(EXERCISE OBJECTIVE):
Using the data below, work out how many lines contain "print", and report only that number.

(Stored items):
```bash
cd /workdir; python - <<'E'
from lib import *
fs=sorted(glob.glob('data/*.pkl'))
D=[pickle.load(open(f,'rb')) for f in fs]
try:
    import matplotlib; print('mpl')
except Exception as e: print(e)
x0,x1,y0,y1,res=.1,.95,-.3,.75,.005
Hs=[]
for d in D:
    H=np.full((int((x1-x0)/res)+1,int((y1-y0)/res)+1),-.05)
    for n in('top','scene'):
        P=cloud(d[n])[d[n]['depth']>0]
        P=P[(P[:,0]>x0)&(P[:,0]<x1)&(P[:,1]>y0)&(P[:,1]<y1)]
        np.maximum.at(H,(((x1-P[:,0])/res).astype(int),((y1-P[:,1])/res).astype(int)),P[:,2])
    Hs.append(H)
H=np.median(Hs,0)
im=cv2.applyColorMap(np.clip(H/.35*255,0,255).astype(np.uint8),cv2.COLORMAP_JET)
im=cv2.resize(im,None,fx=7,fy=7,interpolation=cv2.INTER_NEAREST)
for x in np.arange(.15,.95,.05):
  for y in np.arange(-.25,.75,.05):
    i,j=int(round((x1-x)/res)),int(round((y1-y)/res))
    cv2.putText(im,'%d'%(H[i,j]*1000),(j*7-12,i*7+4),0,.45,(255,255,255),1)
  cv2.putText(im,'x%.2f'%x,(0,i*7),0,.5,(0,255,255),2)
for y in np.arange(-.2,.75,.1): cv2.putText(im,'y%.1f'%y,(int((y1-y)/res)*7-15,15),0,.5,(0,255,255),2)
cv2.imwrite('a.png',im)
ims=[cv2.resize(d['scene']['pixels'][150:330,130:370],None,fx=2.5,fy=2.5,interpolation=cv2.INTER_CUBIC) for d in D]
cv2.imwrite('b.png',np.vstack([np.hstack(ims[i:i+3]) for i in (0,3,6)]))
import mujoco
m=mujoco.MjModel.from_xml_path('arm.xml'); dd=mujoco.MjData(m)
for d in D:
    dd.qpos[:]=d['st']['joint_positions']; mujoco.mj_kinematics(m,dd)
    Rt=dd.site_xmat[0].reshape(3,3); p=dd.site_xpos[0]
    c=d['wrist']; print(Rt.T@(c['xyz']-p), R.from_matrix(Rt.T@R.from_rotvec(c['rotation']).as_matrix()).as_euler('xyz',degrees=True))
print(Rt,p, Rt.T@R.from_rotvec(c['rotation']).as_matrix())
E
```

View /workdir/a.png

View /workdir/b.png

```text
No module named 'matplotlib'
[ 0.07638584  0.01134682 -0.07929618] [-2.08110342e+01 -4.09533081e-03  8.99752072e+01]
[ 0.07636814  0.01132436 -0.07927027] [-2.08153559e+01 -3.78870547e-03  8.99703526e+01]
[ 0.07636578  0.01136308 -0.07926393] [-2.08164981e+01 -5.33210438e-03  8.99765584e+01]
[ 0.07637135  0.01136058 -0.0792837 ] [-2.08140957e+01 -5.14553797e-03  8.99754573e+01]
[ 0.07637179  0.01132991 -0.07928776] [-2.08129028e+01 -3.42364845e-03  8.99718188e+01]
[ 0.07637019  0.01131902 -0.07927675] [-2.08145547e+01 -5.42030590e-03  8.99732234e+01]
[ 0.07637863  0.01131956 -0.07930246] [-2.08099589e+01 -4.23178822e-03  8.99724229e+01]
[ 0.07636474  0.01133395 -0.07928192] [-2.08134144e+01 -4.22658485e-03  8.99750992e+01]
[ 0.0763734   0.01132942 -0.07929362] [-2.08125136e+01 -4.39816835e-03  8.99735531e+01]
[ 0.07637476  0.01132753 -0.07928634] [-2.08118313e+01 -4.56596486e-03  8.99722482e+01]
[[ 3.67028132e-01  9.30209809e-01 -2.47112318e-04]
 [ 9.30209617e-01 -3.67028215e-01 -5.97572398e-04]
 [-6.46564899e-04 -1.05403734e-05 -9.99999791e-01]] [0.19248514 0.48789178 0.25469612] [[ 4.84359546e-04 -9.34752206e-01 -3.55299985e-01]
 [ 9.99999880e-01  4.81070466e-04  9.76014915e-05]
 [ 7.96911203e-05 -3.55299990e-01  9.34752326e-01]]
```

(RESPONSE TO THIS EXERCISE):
4